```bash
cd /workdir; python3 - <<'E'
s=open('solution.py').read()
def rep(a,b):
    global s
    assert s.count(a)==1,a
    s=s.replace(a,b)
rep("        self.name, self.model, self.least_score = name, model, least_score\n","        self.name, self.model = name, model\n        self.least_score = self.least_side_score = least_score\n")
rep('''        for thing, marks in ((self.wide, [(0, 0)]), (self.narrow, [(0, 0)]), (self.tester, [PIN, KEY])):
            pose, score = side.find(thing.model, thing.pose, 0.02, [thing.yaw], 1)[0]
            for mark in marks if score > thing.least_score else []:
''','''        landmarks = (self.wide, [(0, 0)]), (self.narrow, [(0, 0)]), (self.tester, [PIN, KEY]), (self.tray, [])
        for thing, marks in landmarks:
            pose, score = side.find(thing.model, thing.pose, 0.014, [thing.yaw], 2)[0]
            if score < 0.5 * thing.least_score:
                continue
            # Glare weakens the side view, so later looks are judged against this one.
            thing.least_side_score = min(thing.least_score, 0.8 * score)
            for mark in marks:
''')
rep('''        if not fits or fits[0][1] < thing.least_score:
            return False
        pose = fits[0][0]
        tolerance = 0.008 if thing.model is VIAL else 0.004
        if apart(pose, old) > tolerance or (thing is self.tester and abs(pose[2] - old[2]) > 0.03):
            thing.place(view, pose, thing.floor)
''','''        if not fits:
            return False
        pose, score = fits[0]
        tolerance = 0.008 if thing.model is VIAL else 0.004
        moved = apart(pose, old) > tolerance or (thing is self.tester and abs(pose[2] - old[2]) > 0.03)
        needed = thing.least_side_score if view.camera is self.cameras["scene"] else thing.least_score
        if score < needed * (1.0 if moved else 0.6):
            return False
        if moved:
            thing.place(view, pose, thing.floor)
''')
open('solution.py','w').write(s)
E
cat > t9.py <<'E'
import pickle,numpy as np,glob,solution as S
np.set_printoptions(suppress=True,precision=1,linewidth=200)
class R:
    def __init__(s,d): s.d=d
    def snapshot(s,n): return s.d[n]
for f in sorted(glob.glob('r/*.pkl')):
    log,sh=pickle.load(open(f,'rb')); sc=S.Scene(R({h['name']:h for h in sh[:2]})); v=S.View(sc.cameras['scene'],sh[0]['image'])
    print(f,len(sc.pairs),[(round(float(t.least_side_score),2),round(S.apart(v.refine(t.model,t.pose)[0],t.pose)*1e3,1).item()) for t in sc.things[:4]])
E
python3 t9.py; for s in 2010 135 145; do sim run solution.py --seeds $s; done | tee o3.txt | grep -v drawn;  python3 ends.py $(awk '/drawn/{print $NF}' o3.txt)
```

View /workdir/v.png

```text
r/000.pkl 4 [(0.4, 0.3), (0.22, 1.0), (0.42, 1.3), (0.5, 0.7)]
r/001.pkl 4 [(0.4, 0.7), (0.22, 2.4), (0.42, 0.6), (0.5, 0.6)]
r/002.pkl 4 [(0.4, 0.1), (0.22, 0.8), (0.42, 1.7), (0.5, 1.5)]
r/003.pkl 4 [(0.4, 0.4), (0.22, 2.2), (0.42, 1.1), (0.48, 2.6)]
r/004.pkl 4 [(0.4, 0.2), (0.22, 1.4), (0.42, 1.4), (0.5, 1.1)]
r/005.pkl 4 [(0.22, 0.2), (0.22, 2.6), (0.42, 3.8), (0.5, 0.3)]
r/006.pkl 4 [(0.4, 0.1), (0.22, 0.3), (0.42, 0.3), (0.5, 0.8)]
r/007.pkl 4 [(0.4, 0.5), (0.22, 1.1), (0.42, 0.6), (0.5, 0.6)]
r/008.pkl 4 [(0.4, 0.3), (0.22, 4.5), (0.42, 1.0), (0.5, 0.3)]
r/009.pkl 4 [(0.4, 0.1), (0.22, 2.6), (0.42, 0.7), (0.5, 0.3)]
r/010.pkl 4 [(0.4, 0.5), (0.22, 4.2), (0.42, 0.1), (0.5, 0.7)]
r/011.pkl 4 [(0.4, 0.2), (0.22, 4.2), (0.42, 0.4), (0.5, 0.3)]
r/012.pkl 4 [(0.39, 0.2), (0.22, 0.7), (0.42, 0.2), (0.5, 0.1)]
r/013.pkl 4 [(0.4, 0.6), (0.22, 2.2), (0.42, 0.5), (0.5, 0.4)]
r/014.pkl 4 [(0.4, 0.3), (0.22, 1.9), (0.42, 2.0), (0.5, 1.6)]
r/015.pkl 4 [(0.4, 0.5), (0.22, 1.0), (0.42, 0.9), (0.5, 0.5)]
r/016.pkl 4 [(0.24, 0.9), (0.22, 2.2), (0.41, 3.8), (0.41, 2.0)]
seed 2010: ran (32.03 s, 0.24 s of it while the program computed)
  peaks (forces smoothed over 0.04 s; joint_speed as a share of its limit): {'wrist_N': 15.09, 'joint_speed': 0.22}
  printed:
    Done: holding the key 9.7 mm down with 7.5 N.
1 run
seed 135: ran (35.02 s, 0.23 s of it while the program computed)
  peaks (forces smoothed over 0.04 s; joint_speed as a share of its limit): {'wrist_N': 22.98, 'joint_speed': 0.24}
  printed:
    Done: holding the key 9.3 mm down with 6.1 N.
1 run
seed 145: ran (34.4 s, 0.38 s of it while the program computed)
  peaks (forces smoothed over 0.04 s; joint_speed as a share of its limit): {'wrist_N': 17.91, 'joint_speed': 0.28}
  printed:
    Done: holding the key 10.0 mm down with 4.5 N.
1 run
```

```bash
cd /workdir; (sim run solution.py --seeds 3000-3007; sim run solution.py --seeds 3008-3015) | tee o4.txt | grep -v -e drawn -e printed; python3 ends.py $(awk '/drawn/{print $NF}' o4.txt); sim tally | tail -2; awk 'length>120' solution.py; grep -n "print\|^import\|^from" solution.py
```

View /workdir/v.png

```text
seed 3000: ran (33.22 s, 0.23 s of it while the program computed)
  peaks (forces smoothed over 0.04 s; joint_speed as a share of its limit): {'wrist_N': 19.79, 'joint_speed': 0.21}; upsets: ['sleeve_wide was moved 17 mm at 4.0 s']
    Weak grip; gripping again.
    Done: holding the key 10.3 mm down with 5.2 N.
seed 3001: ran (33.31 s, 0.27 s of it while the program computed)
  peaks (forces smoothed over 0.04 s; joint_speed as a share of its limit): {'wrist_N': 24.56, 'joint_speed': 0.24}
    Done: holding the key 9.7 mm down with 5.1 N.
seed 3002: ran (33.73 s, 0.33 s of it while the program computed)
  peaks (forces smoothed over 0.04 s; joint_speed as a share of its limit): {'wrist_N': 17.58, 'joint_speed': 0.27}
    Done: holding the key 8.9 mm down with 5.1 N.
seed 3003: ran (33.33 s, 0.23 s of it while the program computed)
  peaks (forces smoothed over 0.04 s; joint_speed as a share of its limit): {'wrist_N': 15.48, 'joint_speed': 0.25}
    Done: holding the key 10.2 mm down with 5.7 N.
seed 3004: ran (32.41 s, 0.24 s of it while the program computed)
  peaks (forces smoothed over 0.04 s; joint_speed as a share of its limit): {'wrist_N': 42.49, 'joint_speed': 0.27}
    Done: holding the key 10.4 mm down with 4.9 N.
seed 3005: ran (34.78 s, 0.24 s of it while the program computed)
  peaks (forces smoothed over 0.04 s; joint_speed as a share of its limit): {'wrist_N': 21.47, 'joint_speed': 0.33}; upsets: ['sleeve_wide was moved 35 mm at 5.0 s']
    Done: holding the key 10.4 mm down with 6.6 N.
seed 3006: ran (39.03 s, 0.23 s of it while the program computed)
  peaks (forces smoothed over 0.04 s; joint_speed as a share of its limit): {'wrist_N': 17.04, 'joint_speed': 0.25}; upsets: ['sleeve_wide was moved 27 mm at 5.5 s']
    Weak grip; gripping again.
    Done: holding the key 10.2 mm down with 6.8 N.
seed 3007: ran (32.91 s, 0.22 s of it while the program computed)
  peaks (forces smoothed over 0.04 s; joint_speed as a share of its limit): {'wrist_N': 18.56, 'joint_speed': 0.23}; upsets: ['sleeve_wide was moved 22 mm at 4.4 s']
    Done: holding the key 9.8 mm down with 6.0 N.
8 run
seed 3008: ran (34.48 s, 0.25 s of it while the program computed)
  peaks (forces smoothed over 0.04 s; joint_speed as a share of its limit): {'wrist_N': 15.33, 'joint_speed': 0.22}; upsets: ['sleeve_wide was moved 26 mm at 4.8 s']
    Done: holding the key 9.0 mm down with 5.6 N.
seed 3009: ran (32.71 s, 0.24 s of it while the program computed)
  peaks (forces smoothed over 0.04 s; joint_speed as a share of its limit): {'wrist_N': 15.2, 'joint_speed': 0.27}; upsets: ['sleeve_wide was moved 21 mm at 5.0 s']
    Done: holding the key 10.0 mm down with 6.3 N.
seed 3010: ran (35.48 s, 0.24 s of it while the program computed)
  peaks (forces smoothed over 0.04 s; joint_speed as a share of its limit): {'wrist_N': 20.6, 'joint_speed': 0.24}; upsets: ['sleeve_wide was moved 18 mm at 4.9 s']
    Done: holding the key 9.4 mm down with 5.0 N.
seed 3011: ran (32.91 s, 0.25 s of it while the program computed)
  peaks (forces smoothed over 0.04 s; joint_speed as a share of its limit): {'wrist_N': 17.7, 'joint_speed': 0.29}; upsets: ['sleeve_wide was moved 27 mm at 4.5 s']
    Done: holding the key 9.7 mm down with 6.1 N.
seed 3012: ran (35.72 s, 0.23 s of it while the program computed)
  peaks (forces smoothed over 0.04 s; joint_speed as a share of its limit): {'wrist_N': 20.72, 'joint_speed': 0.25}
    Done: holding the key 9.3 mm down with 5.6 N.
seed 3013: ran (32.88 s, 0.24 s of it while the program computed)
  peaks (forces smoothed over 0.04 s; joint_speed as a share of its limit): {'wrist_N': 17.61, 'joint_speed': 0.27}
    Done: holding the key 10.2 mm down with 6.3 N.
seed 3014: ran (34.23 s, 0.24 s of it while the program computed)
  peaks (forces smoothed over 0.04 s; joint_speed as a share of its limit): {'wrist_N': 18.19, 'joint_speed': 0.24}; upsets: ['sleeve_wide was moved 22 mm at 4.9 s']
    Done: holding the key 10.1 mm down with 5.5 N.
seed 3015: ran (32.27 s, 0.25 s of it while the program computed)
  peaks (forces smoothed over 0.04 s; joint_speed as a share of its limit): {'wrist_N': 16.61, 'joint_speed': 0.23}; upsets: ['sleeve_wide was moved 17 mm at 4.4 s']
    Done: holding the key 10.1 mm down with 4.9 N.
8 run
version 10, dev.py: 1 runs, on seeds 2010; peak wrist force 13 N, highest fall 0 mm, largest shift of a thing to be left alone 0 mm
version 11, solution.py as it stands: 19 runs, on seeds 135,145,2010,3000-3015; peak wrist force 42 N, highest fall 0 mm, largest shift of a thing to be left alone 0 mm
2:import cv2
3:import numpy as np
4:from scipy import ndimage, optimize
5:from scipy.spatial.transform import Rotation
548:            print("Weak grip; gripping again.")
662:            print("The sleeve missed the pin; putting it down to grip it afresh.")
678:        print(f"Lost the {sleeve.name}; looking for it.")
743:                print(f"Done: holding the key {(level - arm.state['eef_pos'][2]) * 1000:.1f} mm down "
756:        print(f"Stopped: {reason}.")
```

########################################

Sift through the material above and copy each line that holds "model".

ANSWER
rep("        self.name, self.model, self.least_score = name, model, least_score\n","        self.name, self.model = name, model\n        self.least_score = self.least_side_score = least_score\n")
            pose, score = side.find(thing.model, thing.pose, 0.02, [thing.yaw], 1)[0]
            pose, score = side.find(thing.model, thing.pose, 0.014, [thing.yaw], 2)[0]
        tolerance = 0.008 if thing.model is VIAL else 0.004
        tolerance = 0.008 if thing.model is VIAL else 0.004
    print(f,len(sc.pairs),[(round(float(t.least_side_score),2),round(S.apart(v.refine(t.model,t.pose)[0],t.pose)*1e3,1).item()) for t in sc.things[:4]])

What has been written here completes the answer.